Global Awareness

Week of Greek

Written by Heidi Blythe and Thuy Nguyen (Class of 2022)

Photos by Rachel Blythe, Thuy Nguyen, and Naomi Seng (Class of 2022)

Video by Naomi Seng (Class of 2022)

“Music gives a soul to the universe, wings to the mind, flight to the imagination, a charm to sadness, and life to everything.”


A lively tempo fills the air as all students from DVGS come together on a sunny afternoon to enjoy and delight in a celebration of Greek culture, all of them dressed up beautifully in flowing robes, floral headdresses and creative designs imitating Ancient Greek garments. Swaying to and fro with the beat of the bouzouki (a guitar-like instrument of Greek origin), the students chattered and laughed, sung and danced as the music and rhythm found their way into the secret places of their souls, dying the color of their thoughts bright and radiant.

It all started one fine afternoon when the 11th and 12th graders were reading two Greek plays, Medea by Euripides and Antigone by Sophocles, during their weekly English Literature classes. The class was suddenly thrust into a world of gods and myths, kings and heroes, all encompassed within the alluring world of Ancient Greece.

Eager to know more about modern and ancient Greek culture, as well as to honor the Greek playwrights they learned about, the juniors and seniors organized multiple presentations and designated a day of Greek fun to share the culture’s richness with the rest of the school. To immerse the school in Greek heritage, the English class separated into groups and each took charge of a specific topic. Throughout several weeks, they shared snippets of Greek life such as history, attire, food, dance, and music.

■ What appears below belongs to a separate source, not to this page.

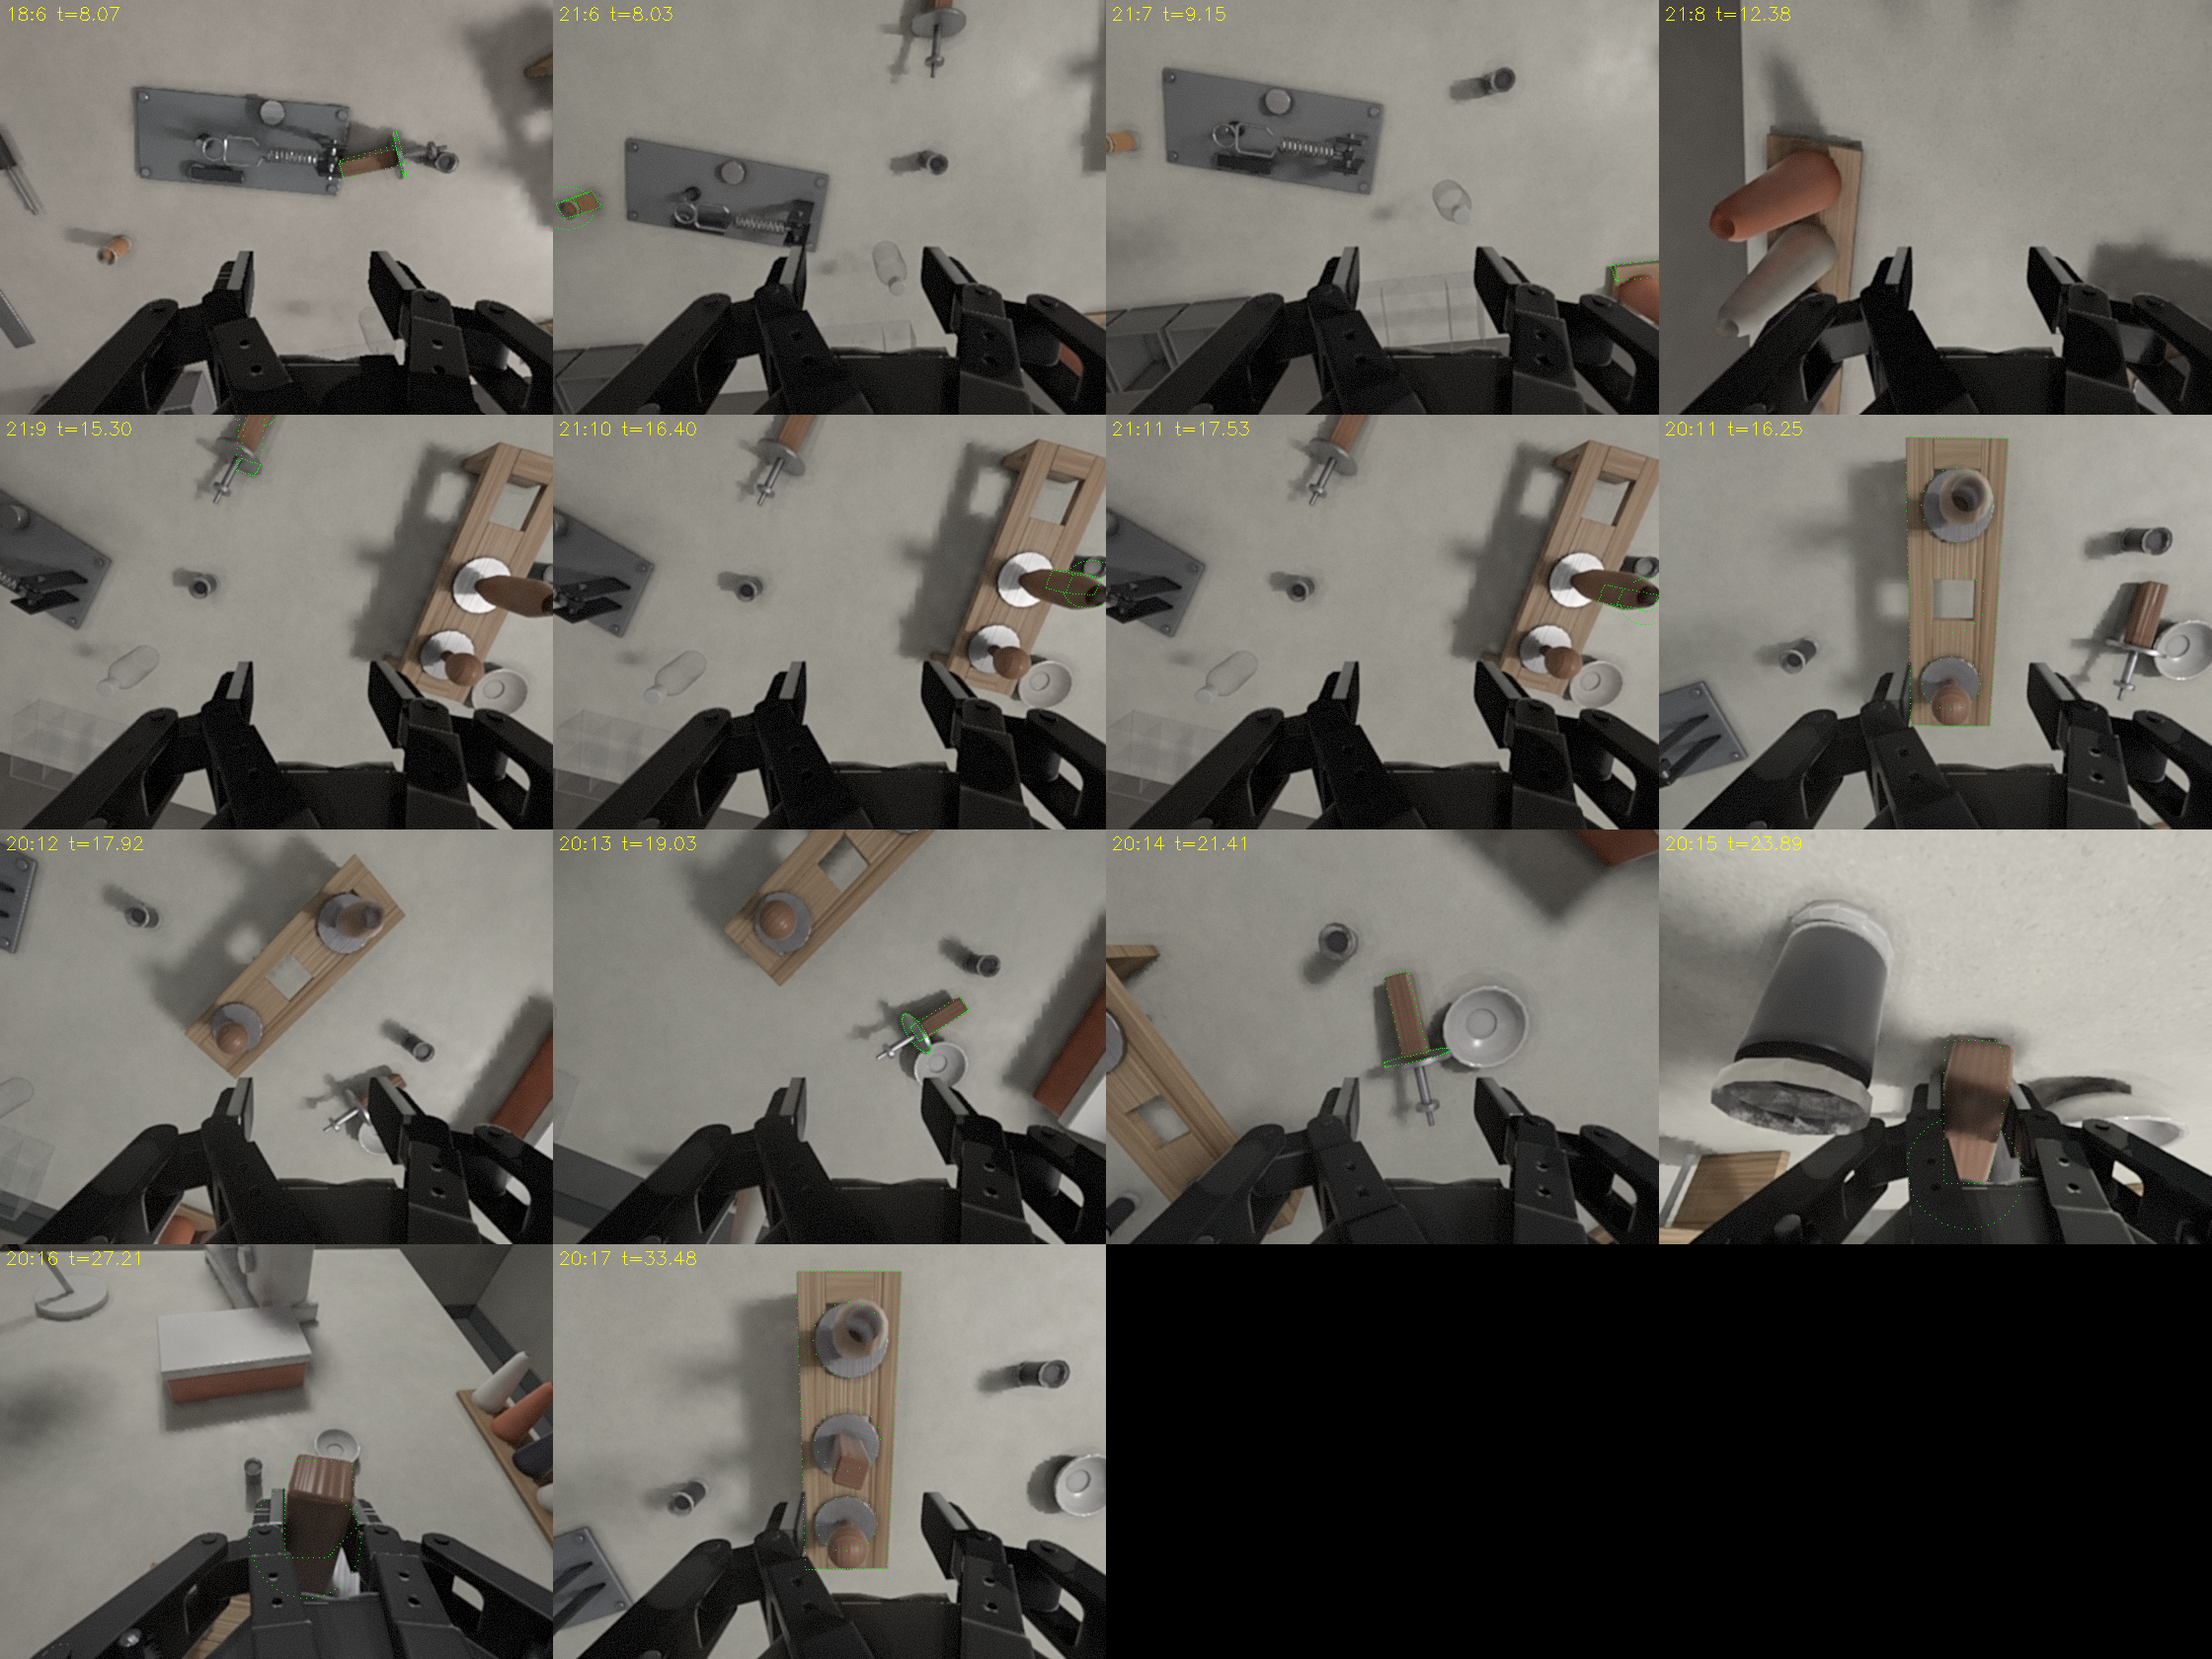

Greek Day was officially held on September 29th, and students were encouraged to dress up as Greek civilians, gods, and goddesses, using materials from home to model the light tunics worn by the Greek people. Using their imagination, many styled themselves impressively with just the sheets taken from their bed. It was as though the Olympian gods and goddesses themselves attended.

Highlights of the event consisted of a rhythmic dance called the “Zorba” that was taught by Ms. Farley. Students formed two circles, one enclosing the other, and spun around in Greek dance, the sirtaki. “Dancing was a lot of fun, all of us moving in synchrony and feeling that collective energy, it was really exhilarating. The pandemic has resulted in a lot of social stratification and disconnect but it really felt like we came together as a community through movement,” said Kaitlin Harness (Class of 2022) when asked about her experience with the Zorba. 

Delicious traditional food such as hummus and tzatziki-filled (cucumber yogurt sauce) pita bread was prepared by the food team. A vibrant photo booth of characters from the plays covered in English class was also made and many people took lots of wonderful pictures filled with smiles, laughs, and joy.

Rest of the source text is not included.